フロントに立つRYOSUKE(Vo.稲木)は笑顔と自信に溢れた表情で、オーディエンスを煽り立てていく。ヘヴィかつダンサブルなサウンドに合わせて飛び跳ね、巧みに織り交ぜられたコーラスパートでは声を揃えて大合唱で応える観客たち。序盤から会場は一体となり、ハッピーかつピースフルな空間へと様相を変えていった。サウンドはラウドな部分も十二分にありつつ荒々しいモッシュやダイヴが頻発するわけではなく、誰もが彼らの歌にちゃんと耳を傾けているのが印象的だ。

「Crazy Diamond」が象徴的なように重くて激しいサウンドの中にもすぐ口ずさめてしまうキャッチーなメロディと、リスナーも自身も共に奮い立たせるようなポジティヴなメッセージを搭載した歌詞。そして言葉の1つ1つがはっきりと聞き取れるRYOSUKEの真っ直ぐな歌声が、彼ら独自のライブ空間を作る上での重要なカギとなっていることを実感する。さらにバックを支えるバンド隊4人もそれぞれに強烈な個性を放ちながら、一丸となってオーディエンスの心と身体を揺さぶる強力無比なグルーヴを生み出していく。

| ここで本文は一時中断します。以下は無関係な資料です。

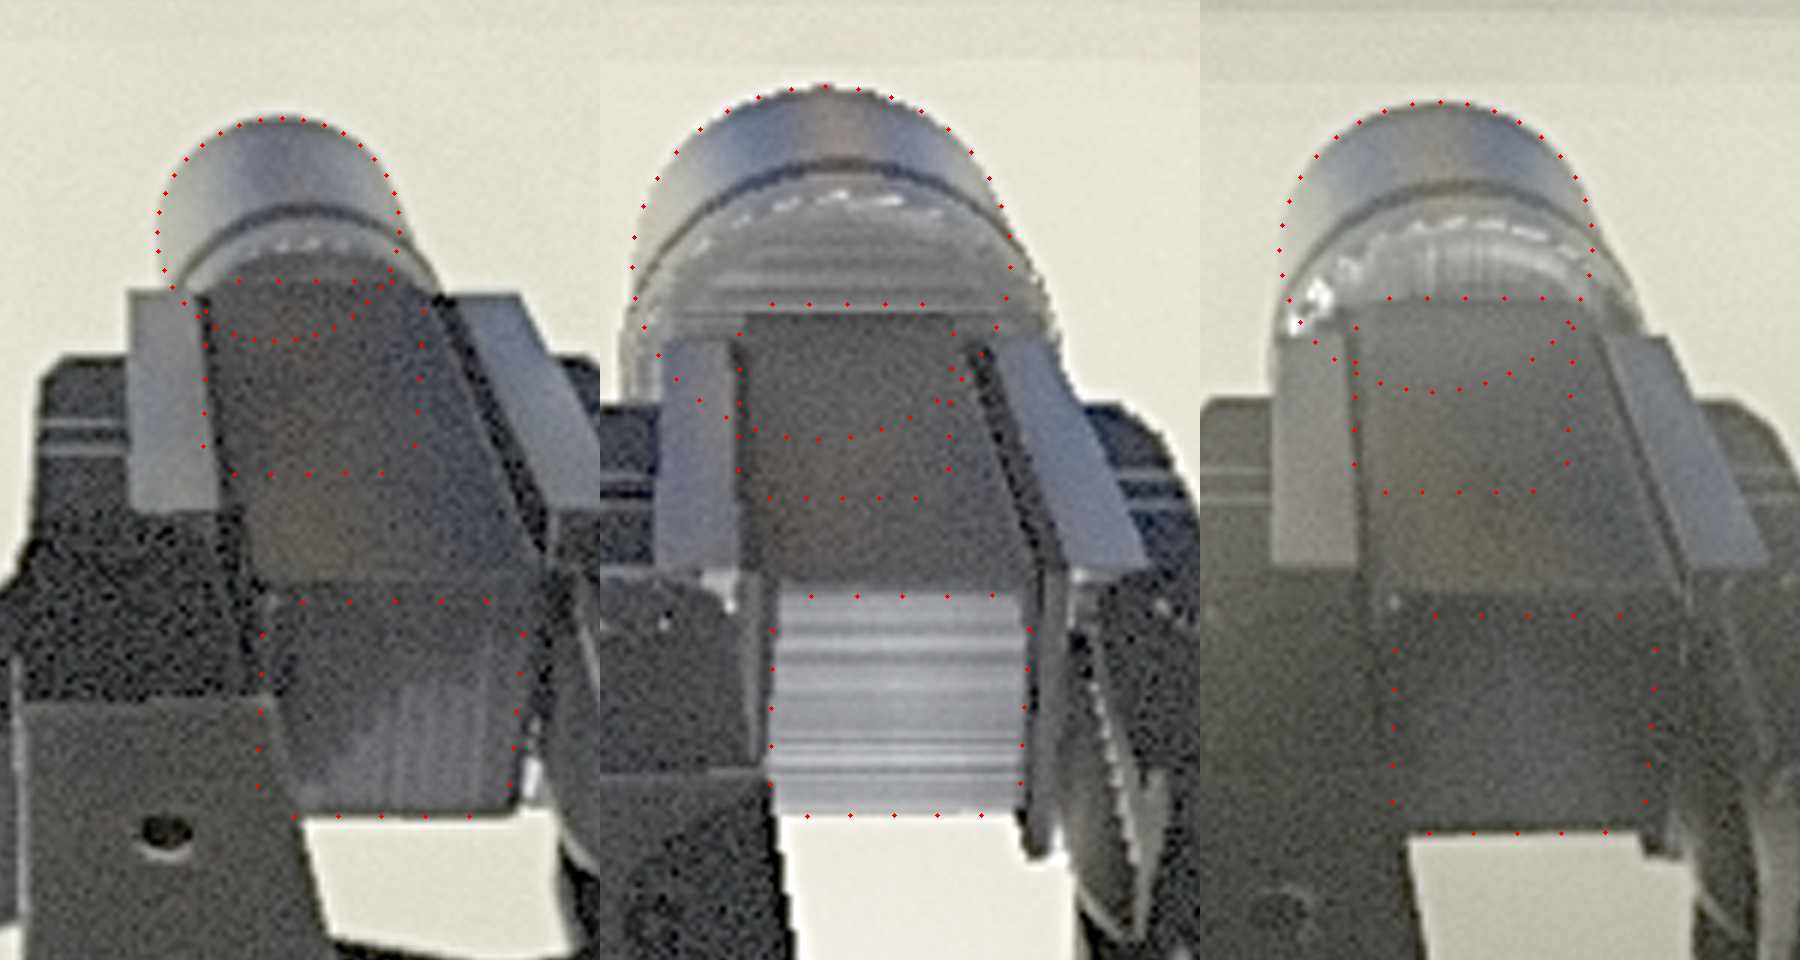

まさしく“メタルでもラウドでもハードコアでもスクリーモでもエモでもない、J-ROCKの新機軸”と呼ぶにふさわしいオリジナリティとポピュラリティを併せ持つサウンドを、O-Crestに集まった観衆たちにたっぷりと見せつけた彼女 IN THE DISPLAY。2015年中盤からの活動休止期間を経て、彼らが確実にもう一段階上へとステップアップを遂げたことは間違いないだろう。「letters to you」での“必ず大きな舞台へ 連れて行くんだ”という言葉に秘めた強い覚悟と大いなる希望を胸に、これからもさらなる高みに向けて飛翔していく5人の姿を絶対に見逃さないで欲しい。